Prosthesis

Prosthesis of prothesis (van het Oudgriekse πρόσθεσις / πρόθεσις, πρό "voor" / πρός "bij" + τίθημι "leggen, plaatsen") is het toevoegen van een foneem (in de vorm van een letter of lettergreep) aan het begin van een woord, echter zonder dat daarbij de morfologische structuur van het woord als geheel verandert.

Prosthesis bij woordvorming

[bewerken | brontekst bewerken]

Prosthesis kan deel uitmaken van het natuurlijke evolutieproces van talen of in het bijzonder plaatsvinden bij leenwoorden. Bekend is het voorbeeld van de clusters /s/ + plosief (s impurum) in het Latijn, waar in de eerste fasen van de Romaanse talen een /e/ aan werd toegevoegd. Het Spaanse woord estado ‘staat’ is dus afkomstig van Latijn status, en Frans esprit ontwikkelde uit Latijn spiritu(m). Nederlands nonkel ‘oom’ luidde oorspronkelijk onkel (ontleend aan Frans oncle), maar door metanalyse van vaak gebruikte uitdrukkingen zoals den onkel of e(e)n(en) onkel heeft het er een voorafgaande /n/ bijgekregen.

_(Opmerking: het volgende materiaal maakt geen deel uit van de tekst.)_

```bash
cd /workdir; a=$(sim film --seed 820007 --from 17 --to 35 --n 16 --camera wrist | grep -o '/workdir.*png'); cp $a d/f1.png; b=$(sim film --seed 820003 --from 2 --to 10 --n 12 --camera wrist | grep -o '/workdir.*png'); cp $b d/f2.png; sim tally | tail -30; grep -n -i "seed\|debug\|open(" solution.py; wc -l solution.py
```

In sommige talen zoals de Turkse talen, het Nenets en het Hindi worden consonantclusters aan het begin van woorden bij voorkeur gemeden. Het Franse leenwoord station heeft daarom in het Turks de vorm istasyon gekregen. In het Hindi is het Engelse leenwoord school vervormd tot iskuul, en het woord special tot ispesal.

Bij de ontwikkeling van de verschillende Slavische talen werden aan het begin van woorden door middel van prosthesis soms juist medeklinkers toegevoegd, vaak om de lettergreep als geheel sonoorder te maken; vgl. Pools en Russisch okno ‘raam’ met Oekraïens vikno en Belarussisch vakno. Een ander voorbeeld is Pools wątroba ‘leverworst’ tegenover Russisch utroba. Zie ook de wet van open lettergrepen.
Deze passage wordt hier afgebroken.